In 1979, the year the one-child policy began, China’s birth rate has been just under three children per woman. China’s economy has grown dramatically since it adopted policies of greater economic freedom in 1978, and as the country has grown wealthier, its fertility rate has fallen. The decline was fully in line with trends in neighboring countries that have also experienced rapid economic growth and do not coercively limit family sizes.
In India, where liberalization Economic reforms started only in 1992, much later than in Chinathe birth rate has also fallen, although less dramatically. This change happened as India got richer, but not as much as China. As with China, India’s declining birth rate is in line with trends seen in neighboring countries, most of which have seen even steeper declines as their economies have grown. In fact, among India’s neighbors, only Pakistan and war-torn Afghanistan have higher birth rates, although their birth rates are also falling.

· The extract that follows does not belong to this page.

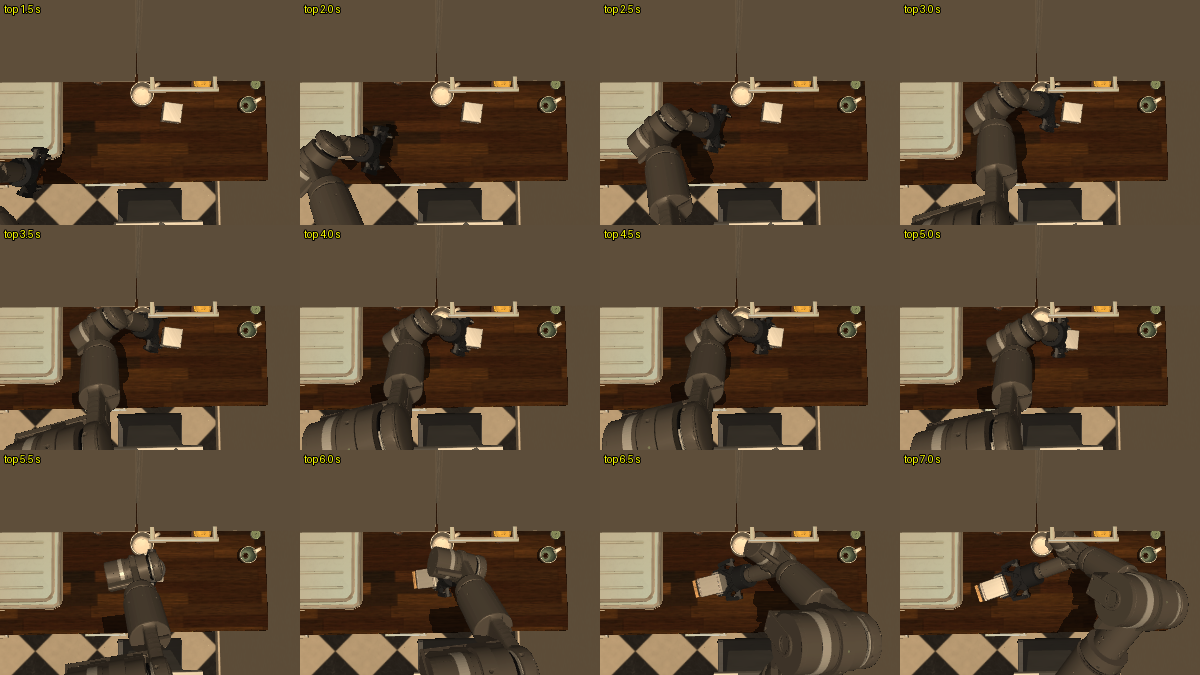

Overpopulation hysteria is just as baseless a reason for forcibly limiting reproduction as ethnic or religious bigotry and the pseudoscience of eugenics. Whether motivated by a desire to prevent marginalized people from having children or to reduce the population, coercive population control remains abhorrent.
Chelsea Follett is a policy analyst at the Cato Institute’s Center for Global Liberty and Prosperity and editor of HumanProgress.org.